## Survival analysis 1: Introduction to analysing time to event outcomes

Researchers are often interested in analysing the time to which an event occurs. Examples of such outcomes include time to failure of a material, time to recovery after fatigue, or time to death after surgery. Time is the most common unit in which such outcomes are measured, but the outcome need not necessarily be time. It could be another type of count data e.g. number of repeated loadings till material failure.

At first glance, using linear regression to analyse outcomes of time seems an obvious choice. But this is problematic because time outcomes are often non-Normally distributed. They can be very skewed or bimodal, and linear regression is not robust to these violations.

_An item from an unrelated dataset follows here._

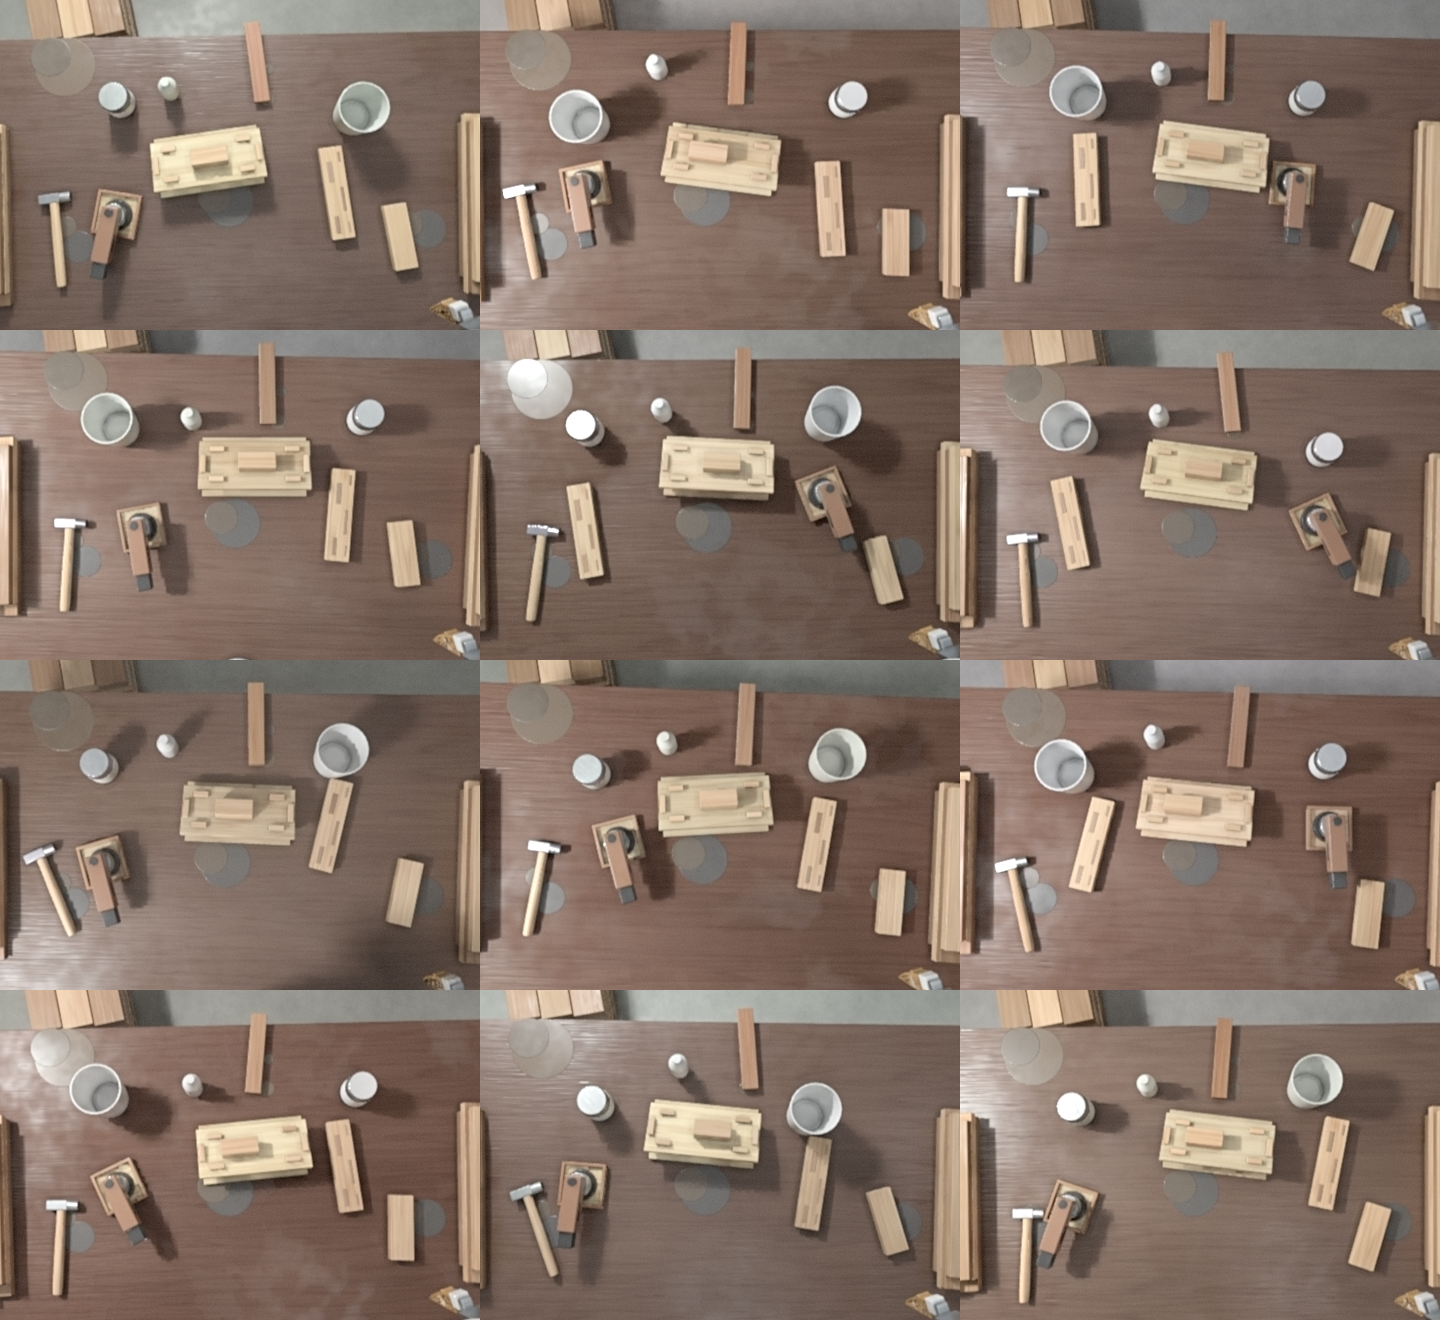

Survival analysis is a technique used to analyse time to occurrence of an event. Survival analysis does not assume time outcomes are Normally distributed. The key principle is: since events occur at given times, simply use time to *order* the events, then only analyse the ordering of the time values.

### How survival analysis works: semi- and non-parametric methods

Suppose we have data from 6 people on the no. of years (i.e. time) after surgey when they died. We could also indicate if they had died or if they were still alive with reference to a certain time point using 0’s or 1’s:

id | year | age | died at year=1 | died at year=6 |
---|---|---|---|---|

1 | 1 | 48 | 1 | 1 |

2 | 6 | 63 | 0 | 1 |

3 | 9 | 54 | 0 | 0 |

4 | 9 | 49 | 0 | 0 |

5 | 15 | 44 | 0 | 0 |

6 | 27 | 36 | 0 | 0 |

We could ask:

After being exposed to the risk of dying, what is the probability of dying at the 1st unit of time?

At year = 1, only participant 1 died. To get the probability of dying at year = 1, we could perform logistic regression of death on time, potentially adjusting for age.

We could also ask:

After being exposed to the risk of dying, what is the probability of dying at the 6th unit of time?

By year = 6, participants 1 and 2 had died. Since participant 1 died prior to participant 2, only participant 2 contributed new information to the number of people remaining who had potential to die. So there is less information at year = 6 (i.e. the number of people at risk of dying is smaller) compared to at year = 1 because there is one less participant. Nevertheless, to get the probability of dying at year = 6, we could perform logistic regression of death on time, adjusting for age.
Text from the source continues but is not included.